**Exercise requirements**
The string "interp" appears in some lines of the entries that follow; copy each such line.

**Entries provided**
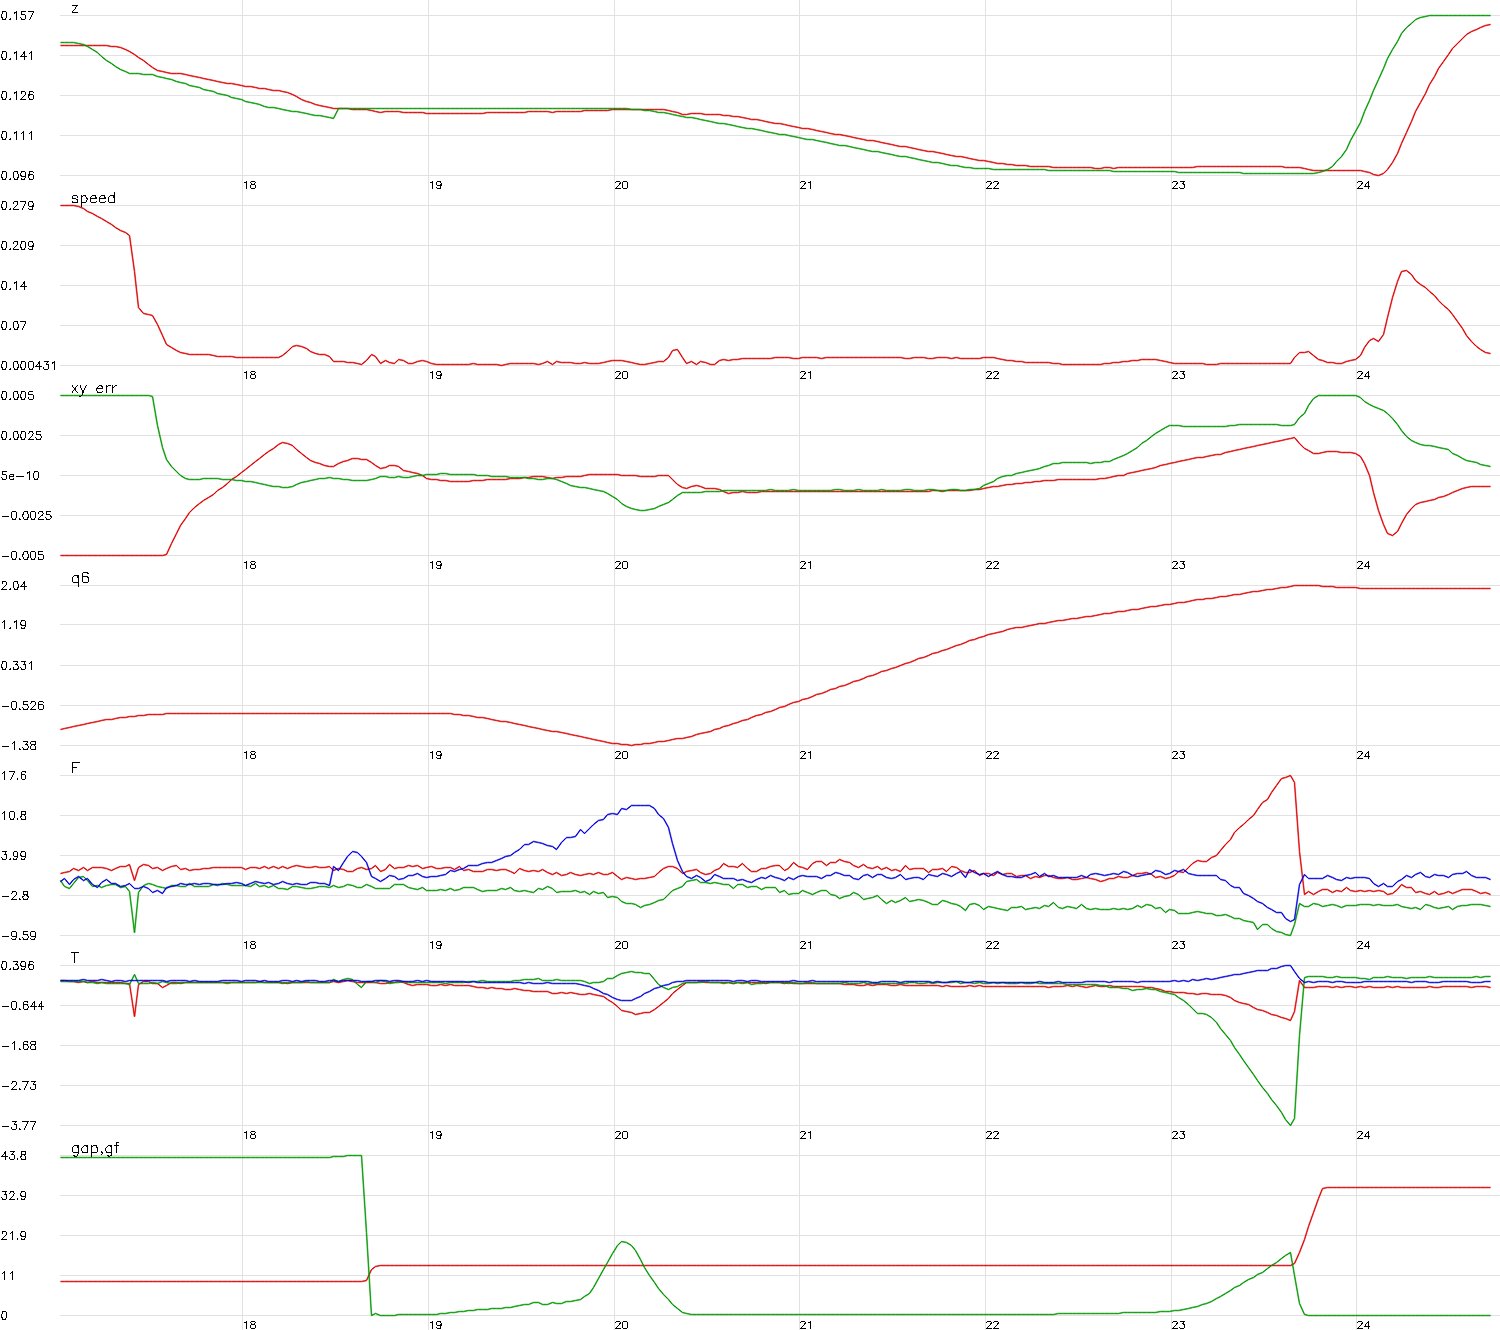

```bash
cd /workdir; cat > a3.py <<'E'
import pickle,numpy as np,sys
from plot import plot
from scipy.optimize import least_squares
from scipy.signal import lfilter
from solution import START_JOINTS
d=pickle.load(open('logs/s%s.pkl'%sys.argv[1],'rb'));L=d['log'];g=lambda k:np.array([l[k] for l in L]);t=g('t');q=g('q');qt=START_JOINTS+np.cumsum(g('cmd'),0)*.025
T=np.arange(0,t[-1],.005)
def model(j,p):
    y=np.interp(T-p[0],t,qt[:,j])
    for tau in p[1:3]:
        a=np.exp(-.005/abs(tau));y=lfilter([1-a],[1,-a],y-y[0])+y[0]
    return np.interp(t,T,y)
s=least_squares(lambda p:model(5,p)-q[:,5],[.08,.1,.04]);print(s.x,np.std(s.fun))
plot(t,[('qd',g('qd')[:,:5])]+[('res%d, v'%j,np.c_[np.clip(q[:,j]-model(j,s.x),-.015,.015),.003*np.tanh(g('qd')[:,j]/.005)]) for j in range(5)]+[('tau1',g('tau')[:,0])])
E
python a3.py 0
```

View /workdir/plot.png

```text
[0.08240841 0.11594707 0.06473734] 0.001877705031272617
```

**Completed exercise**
    y=np.interp(T-p[0],t,qt[:,j])
    return np.interp(t,T,y)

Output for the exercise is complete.